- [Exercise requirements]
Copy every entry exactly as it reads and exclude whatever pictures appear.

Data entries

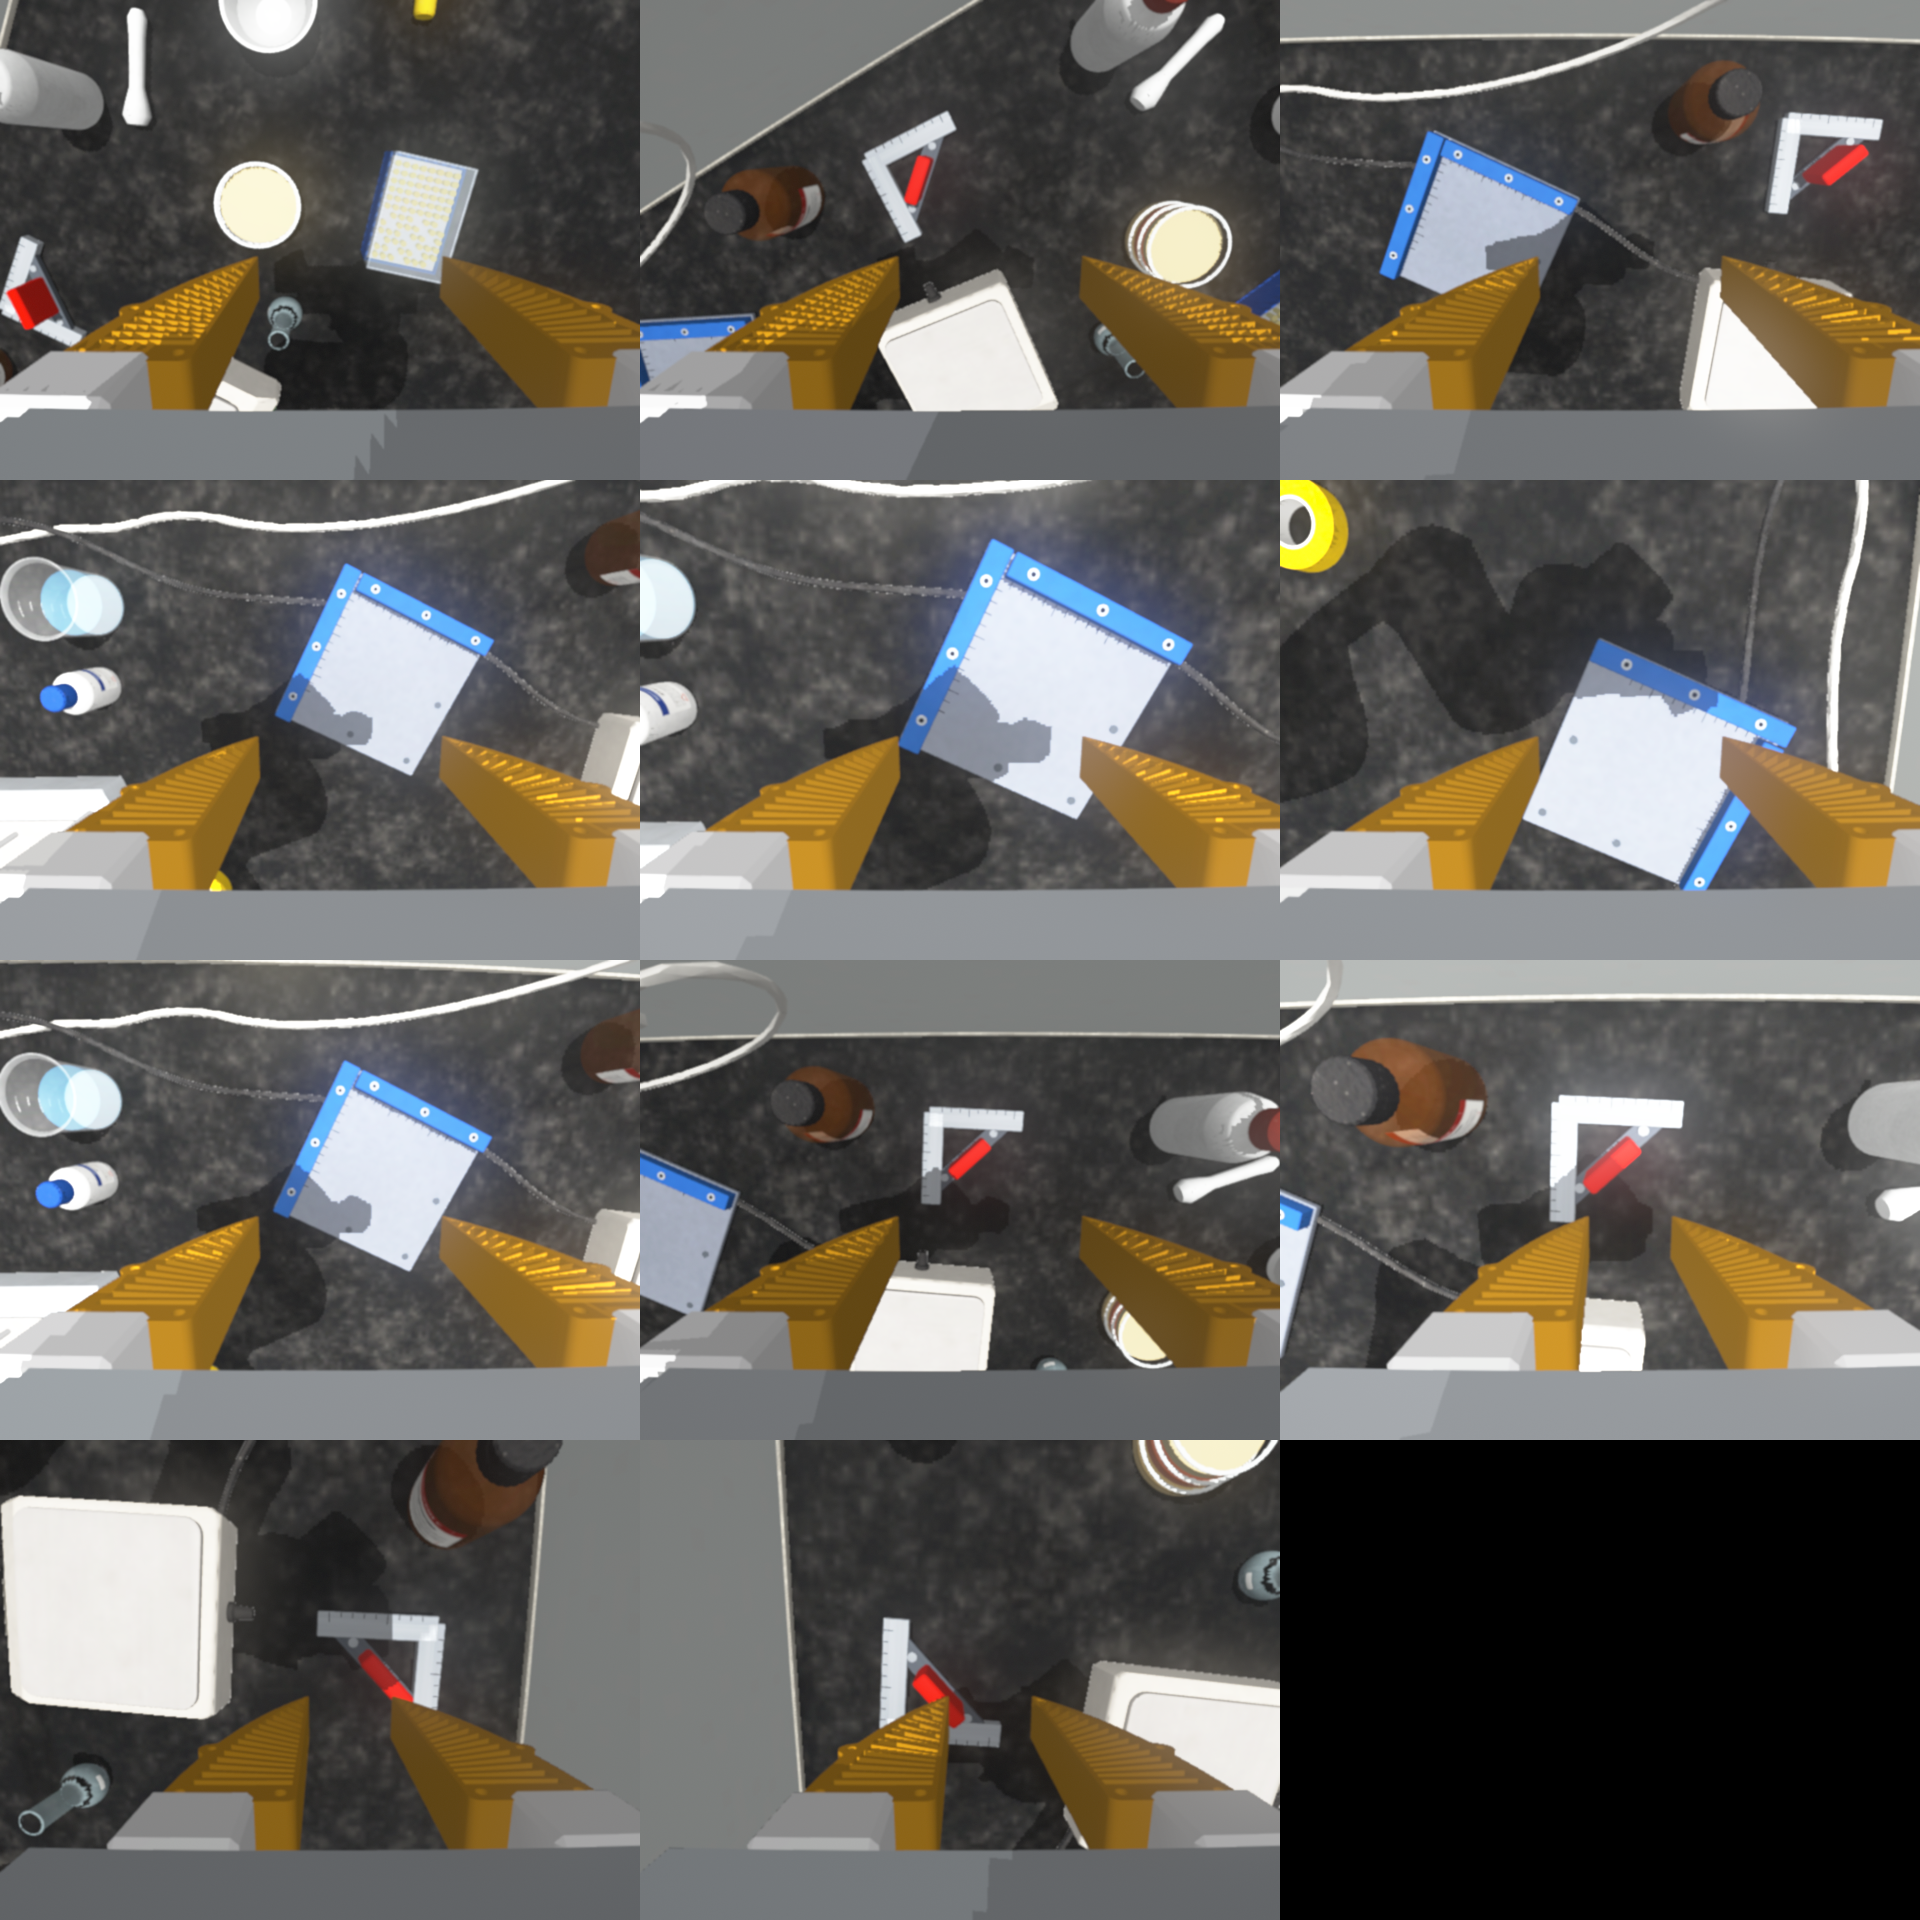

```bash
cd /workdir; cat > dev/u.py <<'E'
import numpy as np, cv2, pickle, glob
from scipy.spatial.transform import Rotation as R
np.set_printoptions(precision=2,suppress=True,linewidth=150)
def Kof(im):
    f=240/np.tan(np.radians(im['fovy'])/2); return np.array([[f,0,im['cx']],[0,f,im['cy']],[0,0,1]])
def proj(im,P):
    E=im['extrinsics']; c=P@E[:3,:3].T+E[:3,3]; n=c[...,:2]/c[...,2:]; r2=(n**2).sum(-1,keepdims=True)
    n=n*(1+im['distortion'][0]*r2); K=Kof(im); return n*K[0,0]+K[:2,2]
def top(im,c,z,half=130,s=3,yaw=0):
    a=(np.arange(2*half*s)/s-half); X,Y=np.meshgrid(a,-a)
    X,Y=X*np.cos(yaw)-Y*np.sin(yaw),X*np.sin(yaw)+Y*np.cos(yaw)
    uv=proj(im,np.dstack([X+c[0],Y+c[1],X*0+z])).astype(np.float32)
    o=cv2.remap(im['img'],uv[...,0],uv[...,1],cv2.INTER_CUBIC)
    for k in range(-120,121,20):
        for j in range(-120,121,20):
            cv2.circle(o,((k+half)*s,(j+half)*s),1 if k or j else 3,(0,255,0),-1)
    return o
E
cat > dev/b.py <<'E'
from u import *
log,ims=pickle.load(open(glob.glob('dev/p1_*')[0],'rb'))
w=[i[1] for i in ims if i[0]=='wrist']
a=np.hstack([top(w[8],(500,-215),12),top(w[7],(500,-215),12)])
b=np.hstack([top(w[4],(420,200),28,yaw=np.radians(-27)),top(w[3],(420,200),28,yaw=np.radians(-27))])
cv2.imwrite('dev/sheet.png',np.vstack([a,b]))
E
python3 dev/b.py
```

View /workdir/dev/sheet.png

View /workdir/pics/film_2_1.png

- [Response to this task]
```bash
cd /workdir; cat > dev/u.py <<'E'
import numpy as np, cv2, pickle, glob
from scipy.spatial.transform import Rotation as R
np.set_printoptions(precision=2,suppress=True,linewidth=150)
def Kof(im):
    f=240/np.tan(np.radians(im['fovy'])/2); return np.array([[f,0,im['cx']],[0,f,im['cy']],[0,0,1]])
def proj(im,P):
    E=im['extrinsics']; c=P@E[:3,:3].T+E[:3,3]; n=c[...,:2]/c[...,2:]; r2=(n**2).sum(-1,keepdims=True)
    n=n*(1+im['distortion'][0]*r2); K=Kof(im); return n*K[0,0]+K[:2,2]
def top(im,c,z,half=130,s=3,yaw=0):
    a=(np.arange(2*half*s)/s-half); X,Y=np.meshgrid(a,-a)
    X,Y=X*np.cos(yaw)-Y*np.sin(yaw),X*np.sin(yaw)+Y*np.cos(yaw)
    uv=proj(im,np.dstack([X+c[0],Y+c[1],X*0+z])).astype(np.float32)
    o=cv2.remap(im['img'],uv[...,0],uv[...,1],cv2.INTER_CUBIC)
    for k in range(-120,121,20):
        for j in range(-120,121,20):
            cv2.circle(o,((k+half)*s,(j+half)*s),1 if k or j else 3,(0,255,0),-1)
    return o
E
cat > dev/b.py <<'E'
from u import *
log,ims=pickle.load(open(glob.glob('dev/p1_*')[0],'rb'))
w=[i[1] for i in ims if i[0]=='wrist']
a=np.hstack([top(w[8],(500,-215),12),top(w[7],(500,-215),12)])
b=np.hstack([top(w[4],(420,200),28,yaw=np.radians(-27)),top(w[3],(420,200),28,yaw=np.radians(-27))])
cv2.imwrite('dev/sheet.png',np.vstack([a,b]))
E
python3 dev/b.py
```

View /workdir/dev/sheet.png

View /workdir/pics/film_2_1.png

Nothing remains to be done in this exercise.